I didn’t get to travel overseas a lot when I was young, in fact I didn’t discover how much I loved exploring the great wide world (and specifically oceans) until I was in my mid twenties. I felt like I missed out and something I get to do with the Scoot team is make the world a more accessible place for people who want to get out there and explore. For me it’s the adventure that gets me out the door, but whatever it is that inspires you I want to be a part of something that helps people realise their own travel ambitions.

You’re part of a new breed of young executives, with a youthful take on business – tell us a bit about your career path & philosophy

Look, the truth is that no one that’s found success got it easy. The same way generations before me worked their butts off, got educated and battled their way to the top is the same way it’s done now – so just because I’m young doesn’t mean I don’t have to pay the same dues everyone else had to that came before me.

Transparently I dropped out of school when I was 16 to play rock and roll, which was awesome although ill-fated in the end. I went back to school a few years later because I had great ideas – but couldn’t articulate myself in a sensible way or one in which anyone would take me seriously which I found very frustrating. That was a great move, and opened me up to ongoing learning and education which I continue to this day. Soon after finishing school for the 2nd time my buddy and I opened a bar, skipped paying a lawyer to read the contract because it was expense and closed six weeks later on a technicality. We were broke, jobless, unemployable, and despite the disaster I found myself in – it was ok. I saw it was an opportunity to start new, reset, relearn, and try another path.

I took a job as a ramp agent at Auckland Airport, on a rotating roster, for just north of minimum wage. The job was cleaning planes, loading/unloading bags, pumping LAV fluid in to a poo truck, and if you were experienced and trained you could tow the planes around and operate some of the equipment. It was rough, the boys were rough, but they welcomed this scrawny little city kid in to the team and I started to learn how much I liked being in airports and around aircraft. I had a great mentor back then who started teaching me about airside (the tarmac side of the airport) operations, and I eventually moved in to charter operations, handling New Zealand Airforce aircraft, commercial operations and finally helicopters in Sydney.  I had always been a good salesman, and had held various sales jobs throughout my youth, so I wound up doing sales for a helicopter operation before moving on to an ecommerce company looking after wholesale travel which is now one of the largest online marketplaces in the world.
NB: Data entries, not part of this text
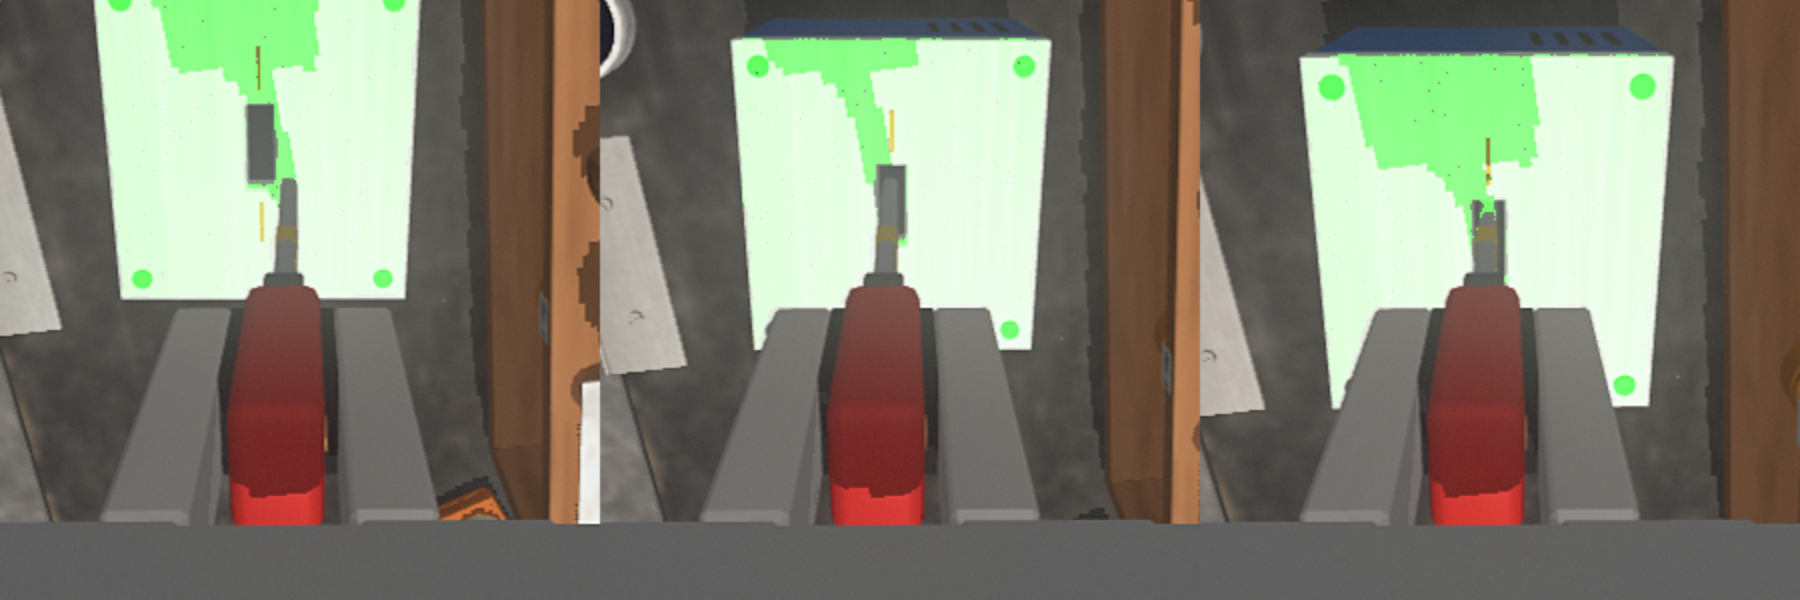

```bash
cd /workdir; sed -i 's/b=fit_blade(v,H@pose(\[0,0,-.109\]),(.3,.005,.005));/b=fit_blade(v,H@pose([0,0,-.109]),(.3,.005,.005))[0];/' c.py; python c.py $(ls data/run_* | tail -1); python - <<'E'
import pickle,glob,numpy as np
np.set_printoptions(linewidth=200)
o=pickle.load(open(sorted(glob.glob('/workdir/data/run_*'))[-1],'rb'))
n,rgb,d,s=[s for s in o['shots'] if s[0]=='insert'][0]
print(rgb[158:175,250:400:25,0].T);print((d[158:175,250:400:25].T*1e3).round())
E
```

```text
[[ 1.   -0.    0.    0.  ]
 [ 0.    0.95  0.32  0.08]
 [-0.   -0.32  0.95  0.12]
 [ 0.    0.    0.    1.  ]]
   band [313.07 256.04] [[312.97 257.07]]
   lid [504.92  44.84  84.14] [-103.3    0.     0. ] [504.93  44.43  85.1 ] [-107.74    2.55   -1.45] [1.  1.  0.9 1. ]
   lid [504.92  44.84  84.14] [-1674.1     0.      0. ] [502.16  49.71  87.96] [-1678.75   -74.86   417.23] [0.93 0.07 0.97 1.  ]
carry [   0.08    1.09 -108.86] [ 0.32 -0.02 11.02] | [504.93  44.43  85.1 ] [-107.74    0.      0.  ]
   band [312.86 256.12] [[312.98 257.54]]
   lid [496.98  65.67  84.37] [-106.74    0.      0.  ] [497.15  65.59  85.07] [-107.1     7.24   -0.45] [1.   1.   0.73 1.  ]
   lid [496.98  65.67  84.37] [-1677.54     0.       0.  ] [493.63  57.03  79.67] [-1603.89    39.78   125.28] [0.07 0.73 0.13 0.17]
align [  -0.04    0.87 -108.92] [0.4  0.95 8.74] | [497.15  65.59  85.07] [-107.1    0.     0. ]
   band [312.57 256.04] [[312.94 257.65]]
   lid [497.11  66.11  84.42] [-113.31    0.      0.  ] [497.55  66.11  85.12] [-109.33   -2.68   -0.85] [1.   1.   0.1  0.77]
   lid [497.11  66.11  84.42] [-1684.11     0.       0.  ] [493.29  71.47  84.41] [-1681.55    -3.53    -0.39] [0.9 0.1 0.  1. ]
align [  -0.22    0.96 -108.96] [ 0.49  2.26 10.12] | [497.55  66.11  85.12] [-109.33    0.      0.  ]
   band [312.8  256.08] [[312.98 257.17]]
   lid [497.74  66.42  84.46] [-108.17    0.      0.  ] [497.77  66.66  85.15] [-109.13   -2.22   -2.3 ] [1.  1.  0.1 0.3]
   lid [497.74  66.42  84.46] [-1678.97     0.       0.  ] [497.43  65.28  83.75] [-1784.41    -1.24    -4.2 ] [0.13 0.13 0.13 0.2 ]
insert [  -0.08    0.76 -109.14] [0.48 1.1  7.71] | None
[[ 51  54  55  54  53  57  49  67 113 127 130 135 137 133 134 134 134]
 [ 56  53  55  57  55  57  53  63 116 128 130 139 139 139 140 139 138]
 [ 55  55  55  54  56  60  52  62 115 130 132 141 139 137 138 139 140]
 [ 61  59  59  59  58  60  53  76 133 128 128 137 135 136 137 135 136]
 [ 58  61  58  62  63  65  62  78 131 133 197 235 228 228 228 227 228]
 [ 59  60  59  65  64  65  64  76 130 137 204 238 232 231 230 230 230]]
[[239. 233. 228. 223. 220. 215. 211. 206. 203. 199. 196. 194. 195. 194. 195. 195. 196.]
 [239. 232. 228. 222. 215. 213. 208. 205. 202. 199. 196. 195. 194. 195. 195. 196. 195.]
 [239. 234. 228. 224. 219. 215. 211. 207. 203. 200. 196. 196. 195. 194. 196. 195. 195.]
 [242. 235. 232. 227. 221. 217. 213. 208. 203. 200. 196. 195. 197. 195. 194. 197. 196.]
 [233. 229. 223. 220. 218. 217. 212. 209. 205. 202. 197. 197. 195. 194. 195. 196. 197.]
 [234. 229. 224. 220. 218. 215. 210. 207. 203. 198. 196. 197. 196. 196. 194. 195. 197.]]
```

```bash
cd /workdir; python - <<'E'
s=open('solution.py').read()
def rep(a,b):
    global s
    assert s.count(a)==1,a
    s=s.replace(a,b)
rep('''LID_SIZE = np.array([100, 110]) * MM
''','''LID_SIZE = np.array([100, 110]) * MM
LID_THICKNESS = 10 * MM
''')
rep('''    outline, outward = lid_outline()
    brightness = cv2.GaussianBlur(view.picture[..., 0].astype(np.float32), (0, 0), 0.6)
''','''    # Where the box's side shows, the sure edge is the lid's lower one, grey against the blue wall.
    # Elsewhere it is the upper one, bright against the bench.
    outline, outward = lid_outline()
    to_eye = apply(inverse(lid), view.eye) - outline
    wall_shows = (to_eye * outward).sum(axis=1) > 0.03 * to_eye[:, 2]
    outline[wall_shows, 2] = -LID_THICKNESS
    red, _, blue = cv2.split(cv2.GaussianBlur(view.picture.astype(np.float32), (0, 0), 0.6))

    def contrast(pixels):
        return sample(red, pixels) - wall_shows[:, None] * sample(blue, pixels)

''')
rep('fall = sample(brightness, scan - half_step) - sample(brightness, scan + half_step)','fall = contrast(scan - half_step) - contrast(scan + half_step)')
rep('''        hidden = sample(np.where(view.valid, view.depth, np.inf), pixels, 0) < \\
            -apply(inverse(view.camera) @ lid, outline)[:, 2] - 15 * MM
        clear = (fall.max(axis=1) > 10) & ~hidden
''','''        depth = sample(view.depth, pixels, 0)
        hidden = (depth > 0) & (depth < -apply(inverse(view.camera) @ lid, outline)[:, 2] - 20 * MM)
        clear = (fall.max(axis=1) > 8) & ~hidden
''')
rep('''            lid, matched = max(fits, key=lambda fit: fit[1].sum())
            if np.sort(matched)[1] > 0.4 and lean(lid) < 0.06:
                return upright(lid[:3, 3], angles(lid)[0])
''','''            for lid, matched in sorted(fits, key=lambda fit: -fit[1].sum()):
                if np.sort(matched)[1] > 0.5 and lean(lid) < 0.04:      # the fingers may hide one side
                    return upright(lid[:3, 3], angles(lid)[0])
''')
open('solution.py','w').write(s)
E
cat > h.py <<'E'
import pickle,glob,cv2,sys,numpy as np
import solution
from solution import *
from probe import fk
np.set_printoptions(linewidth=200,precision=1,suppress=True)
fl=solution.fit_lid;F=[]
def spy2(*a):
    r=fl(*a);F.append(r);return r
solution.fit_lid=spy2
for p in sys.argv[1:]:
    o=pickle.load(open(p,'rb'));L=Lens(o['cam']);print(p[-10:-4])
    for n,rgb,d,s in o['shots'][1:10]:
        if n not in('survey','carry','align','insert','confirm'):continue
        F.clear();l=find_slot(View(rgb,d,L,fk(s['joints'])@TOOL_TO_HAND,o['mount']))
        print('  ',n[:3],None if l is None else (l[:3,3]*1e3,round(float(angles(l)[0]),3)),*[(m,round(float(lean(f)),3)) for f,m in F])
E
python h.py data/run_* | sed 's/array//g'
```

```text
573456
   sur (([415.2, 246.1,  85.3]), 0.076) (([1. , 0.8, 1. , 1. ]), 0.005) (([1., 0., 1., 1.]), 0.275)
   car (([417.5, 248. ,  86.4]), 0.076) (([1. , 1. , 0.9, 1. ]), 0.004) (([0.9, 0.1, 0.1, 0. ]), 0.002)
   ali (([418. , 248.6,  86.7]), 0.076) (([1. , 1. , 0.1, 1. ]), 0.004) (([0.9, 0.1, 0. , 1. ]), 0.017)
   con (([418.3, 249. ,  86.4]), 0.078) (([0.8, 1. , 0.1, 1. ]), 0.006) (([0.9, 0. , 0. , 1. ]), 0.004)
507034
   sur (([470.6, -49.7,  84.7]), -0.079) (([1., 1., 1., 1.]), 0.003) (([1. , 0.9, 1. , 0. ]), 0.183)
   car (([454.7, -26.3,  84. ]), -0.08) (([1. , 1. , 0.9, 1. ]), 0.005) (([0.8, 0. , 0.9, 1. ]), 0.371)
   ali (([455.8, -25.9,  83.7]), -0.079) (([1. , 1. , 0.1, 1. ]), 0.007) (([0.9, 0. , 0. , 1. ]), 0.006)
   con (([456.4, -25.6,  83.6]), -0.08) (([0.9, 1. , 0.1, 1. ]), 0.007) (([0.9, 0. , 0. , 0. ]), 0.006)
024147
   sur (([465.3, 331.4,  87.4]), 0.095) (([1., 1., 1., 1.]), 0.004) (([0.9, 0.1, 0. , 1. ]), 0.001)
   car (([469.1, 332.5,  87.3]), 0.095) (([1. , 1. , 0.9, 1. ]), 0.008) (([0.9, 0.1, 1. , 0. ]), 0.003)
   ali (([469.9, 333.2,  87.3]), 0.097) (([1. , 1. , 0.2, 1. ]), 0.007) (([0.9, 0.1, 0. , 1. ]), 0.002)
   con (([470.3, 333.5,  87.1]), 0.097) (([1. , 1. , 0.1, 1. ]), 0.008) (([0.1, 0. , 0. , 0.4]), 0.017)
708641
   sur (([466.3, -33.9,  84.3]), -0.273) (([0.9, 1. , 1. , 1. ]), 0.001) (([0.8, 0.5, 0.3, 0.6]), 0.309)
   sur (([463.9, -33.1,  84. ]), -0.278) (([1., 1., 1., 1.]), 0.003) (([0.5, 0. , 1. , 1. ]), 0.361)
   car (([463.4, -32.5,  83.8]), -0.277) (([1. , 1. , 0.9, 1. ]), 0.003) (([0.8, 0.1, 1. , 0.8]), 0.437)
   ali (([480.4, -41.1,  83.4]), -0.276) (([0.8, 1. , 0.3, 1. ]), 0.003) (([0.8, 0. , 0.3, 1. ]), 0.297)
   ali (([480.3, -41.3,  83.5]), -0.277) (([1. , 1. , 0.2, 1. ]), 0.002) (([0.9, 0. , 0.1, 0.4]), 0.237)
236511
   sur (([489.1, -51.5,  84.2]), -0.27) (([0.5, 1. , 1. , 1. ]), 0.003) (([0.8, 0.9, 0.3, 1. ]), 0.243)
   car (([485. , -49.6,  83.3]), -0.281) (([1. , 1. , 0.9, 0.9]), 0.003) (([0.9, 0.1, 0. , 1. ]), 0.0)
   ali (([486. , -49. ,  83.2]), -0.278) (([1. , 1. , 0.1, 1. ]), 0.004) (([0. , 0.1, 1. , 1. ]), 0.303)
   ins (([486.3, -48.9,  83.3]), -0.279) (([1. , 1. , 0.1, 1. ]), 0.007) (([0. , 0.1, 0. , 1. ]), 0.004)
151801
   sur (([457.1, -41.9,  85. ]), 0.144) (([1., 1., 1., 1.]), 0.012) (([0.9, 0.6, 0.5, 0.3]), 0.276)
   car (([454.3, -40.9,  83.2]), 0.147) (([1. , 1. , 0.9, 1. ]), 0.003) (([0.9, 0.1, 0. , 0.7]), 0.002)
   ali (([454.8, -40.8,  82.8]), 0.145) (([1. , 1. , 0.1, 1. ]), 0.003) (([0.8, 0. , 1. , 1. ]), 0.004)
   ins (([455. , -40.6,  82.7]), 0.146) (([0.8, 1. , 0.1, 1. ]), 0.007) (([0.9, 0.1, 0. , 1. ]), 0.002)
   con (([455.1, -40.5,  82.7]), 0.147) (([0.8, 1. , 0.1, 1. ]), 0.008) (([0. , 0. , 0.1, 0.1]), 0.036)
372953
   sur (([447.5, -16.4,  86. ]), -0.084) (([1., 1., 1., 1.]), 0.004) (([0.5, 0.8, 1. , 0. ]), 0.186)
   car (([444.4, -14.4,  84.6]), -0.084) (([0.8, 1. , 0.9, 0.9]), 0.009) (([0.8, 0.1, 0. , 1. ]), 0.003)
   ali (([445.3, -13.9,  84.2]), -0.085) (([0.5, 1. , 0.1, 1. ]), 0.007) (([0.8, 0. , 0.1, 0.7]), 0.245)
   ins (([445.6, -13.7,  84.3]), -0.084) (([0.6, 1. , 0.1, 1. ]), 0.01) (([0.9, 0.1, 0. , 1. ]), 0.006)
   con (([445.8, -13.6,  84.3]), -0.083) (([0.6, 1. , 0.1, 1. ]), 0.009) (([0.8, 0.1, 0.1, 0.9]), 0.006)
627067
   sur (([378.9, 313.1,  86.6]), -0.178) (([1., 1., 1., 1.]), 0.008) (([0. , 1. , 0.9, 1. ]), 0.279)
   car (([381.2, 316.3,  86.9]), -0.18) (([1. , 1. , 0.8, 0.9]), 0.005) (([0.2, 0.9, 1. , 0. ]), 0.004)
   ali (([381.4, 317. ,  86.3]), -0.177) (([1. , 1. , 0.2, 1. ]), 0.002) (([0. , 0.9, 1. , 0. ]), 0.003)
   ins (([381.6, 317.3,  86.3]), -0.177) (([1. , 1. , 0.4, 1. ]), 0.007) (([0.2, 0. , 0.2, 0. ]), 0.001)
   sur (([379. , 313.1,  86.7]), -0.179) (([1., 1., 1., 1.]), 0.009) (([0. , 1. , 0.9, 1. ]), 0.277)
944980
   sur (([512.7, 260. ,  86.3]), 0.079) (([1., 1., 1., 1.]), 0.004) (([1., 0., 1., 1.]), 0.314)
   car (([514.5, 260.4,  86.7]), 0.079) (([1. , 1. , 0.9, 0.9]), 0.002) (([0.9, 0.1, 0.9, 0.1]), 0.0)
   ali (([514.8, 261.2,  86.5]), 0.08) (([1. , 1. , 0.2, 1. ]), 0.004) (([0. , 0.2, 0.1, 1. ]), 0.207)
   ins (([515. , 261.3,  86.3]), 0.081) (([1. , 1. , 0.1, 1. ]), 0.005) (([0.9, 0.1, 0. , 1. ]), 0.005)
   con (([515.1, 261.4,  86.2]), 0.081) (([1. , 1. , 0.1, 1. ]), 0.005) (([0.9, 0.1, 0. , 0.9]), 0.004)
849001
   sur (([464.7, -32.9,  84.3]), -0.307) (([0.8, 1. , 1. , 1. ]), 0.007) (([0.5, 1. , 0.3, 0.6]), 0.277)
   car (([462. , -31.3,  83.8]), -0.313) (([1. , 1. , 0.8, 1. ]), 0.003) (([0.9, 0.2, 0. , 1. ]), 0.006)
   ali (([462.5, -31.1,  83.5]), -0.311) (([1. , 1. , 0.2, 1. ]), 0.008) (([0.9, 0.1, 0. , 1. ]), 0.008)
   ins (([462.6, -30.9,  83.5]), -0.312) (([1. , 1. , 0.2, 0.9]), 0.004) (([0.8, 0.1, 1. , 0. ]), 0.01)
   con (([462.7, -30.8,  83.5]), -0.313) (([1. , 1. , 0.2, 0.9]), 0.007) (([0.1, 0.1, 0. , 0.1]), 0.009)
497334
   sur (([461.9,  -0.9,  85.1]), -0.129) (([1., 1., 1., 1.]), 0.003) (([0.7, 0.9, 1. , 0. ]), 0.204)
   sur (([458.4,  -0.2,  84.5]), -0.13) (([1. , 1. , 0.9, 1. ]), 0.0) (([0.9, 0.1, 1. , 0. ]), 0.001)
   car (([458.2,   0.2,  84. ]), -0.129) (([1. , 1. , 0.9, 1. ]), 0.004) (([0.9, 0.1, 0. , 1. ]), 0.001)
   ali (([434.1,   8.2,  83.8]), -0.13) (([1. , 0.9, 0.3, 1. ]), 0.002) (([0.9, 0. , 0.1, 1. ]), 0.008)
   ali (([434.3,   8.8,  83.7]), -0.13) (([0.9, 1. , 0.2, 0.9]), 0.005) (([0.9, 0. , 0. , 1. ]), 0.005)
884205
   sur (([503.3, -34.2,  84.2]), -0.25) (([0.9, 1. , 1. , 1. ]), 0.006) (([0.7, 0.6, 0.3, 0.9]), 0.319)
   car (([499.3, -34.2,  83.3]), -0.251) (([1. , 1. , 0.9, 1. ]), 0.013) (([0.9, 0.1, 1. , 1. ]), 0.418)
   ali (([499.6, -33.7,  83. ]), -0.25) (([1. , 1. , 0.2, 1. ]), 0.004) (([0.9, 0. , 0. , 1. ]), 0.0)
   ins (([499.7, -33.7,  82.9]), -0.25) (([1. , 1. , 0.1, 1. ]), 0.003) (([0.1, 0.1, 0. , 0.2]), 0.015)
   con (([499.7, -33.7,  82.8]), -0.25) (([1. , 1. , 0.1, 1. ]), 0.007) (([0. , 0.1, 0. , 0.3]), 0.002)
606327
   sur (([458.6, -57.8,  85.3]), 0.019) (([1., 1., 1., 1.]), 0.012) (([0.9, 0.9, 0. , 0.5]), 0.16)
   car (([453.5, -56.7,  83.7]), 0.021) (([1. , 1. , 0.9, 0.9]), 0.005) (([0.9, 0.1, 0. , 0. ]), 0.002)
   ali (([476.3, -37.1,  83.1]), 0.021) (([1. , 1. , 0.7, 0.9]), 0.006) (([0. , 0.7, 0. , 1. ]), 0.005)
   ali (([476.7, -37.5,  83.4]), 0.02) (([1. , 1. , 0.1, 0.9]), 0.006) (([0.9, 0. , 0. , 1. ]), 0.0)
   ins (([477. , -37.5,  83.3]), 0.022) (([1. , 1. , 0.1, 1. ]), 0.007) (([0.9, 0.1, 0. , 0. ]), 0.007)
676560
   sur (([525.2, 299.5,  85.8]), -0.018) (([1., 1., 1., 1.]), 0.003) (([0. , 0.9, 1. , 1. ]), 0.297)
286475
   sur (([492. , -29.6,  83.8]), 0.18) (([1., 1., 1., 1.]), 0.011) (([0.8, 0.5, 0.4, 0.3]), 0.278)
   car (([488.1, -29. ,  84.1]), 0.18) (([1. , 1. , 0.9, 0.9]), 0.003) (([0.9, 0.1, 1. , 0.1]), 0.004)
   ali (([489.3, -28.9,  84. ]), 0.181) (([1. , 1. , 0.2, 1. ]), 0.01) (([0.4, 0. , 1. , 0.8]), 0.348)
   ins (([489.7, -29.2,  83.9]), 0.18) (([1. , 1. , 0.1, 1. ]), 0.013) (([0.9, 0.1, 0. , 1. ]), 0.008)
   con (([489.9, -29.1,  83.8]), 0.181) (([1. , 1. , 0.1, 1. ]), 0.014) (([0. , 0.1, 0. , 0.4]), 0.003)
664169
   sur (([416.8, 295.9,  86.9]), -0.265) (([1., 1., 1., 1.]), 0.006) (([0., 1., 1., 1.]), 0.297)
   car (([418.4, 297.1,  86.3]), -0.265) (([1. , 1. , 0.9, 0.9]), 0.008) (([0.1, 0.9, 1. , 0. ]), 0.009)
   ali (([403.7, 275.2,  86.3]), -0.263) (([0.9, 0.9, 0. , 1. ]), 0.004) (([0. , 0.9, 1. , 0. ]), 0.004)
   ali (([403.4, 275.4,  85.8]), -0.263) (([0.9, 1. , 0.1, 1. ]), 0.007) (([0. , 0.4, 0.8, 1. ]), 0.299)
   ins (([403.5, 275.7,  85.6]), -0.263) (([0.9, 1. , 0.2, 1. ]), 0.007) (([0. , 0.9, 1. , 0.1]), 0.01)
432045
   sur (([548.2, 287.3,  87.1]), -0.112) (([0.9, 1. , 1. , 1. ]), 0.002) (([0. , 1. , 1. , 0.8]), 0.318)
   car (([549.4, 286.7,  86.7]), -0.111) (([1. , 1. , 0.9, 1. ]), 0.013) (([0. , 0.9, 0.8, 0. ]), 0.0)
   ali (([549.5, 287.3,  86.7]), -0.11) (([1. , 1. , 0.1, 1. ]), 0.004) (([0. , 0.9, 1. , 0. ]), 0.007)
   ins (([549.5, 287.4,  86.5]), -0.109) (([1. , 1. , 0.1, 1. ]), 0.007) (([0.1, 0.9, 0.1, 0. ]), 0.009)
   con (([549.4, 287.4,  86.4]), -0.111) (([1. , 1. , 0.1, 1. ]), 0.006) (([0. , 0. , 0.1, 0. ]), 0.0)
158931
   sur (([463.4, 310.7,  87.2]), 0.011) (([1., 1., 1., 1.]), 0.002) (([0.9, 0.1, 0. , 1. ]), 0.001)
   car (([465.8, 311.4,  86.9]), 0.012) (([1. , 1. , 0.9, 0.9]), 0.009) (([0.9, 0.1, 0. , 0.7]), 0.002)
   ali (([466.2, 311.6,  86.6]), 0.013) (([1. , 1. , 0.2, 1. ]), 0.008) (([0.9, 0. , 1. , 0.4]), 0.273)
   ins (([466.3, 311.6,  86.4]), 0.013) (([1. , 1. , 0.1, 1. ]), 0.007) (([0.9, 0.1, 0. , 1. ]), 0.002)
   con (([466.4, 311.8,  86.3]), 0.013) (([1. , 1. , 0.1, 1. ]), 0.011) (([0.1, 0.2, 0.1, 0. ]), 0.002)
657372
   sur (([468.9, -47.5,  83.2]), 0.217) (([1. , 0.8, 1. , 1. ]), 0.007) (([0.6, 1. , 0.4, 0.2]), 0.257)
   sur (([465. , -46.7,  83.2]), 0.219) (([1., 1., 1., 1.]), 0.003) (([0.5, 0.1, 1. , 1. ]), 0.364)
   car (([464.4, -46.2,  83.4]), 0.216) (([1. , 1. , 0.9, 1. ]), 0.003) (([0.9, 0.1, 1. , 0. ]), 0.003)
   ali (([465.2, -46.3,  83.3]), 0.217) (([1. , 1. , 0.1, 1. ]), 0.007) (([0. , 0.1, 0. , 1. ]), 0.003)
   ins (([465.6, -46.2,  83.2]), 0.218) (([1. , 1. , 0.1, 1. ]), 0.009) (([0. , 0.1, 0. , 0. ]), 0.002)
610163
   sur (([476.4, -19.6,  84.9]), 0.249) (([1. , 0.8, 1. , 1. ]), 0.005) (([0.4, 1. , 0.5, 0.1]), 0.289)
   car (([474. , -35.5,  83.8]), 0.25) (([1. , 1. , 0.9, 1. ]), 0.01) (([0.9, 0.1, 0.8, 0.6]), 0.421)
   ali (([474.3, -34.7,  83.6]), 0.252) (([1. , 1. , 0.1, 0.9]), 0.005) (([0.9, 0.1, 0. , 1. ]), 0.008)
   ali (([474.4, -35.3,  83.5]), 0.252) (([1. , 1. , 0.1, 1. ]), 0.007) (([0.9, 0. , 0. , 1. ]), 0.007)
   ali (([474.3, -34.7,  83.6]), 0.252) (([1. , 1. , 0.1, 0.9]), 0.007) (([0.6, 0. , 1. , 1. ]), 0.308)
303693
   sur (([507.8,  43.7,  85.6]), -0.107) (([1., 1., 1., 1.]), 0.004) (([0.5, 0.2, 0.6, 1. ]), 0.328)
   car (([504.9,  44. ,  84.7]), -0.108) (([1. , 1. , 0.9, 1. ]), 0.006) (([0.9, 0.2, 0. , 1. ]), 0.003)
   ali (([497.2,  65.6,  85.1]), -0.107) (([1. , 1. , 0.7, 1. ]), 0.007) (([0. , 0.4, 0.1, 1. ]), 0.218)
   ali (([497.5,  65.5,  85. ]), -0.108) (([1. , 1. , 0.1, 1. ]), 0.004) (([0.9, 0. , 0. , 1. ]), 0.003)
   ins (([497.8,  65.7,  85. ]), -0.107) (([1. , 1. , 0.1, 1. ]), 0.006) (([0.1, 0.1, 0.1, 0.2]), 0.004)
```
My philosophy is about embracing your peripheral vison. it’s easy to be so focused on yourself, or a task, or a measure of success, or a job, or whatever – that you loose an awareness of everything that’s going on around you and what opportunities might come with them if you’re receptive to it. Embrace failure as an essential part of success, be kind, listen and act with your head as much as your heart, be aware, be nimble, act with conviction and appreciate everyone around you is living a life as rich and as complex as your own.

 

You’re obviously well travelled, especially around Asia / Pacific – do you have any lesser known spots/tips for the young traveler

Hit the smaller/less packed south pacific islands – Vanuatu in the off season, Samoa and Tonga are all spectacular. If you’re passing through Singapore, PLEASE spend more than a day there and get the hell out of the city. The hawker centres, wake park down by the lagoon, shopping, dive bars off East Coast Road, and melting pot of cultures really do make it an awesome place to hang out. You can do it in a weekend and it doesn’t have to be expensive – despite what many people would tell you.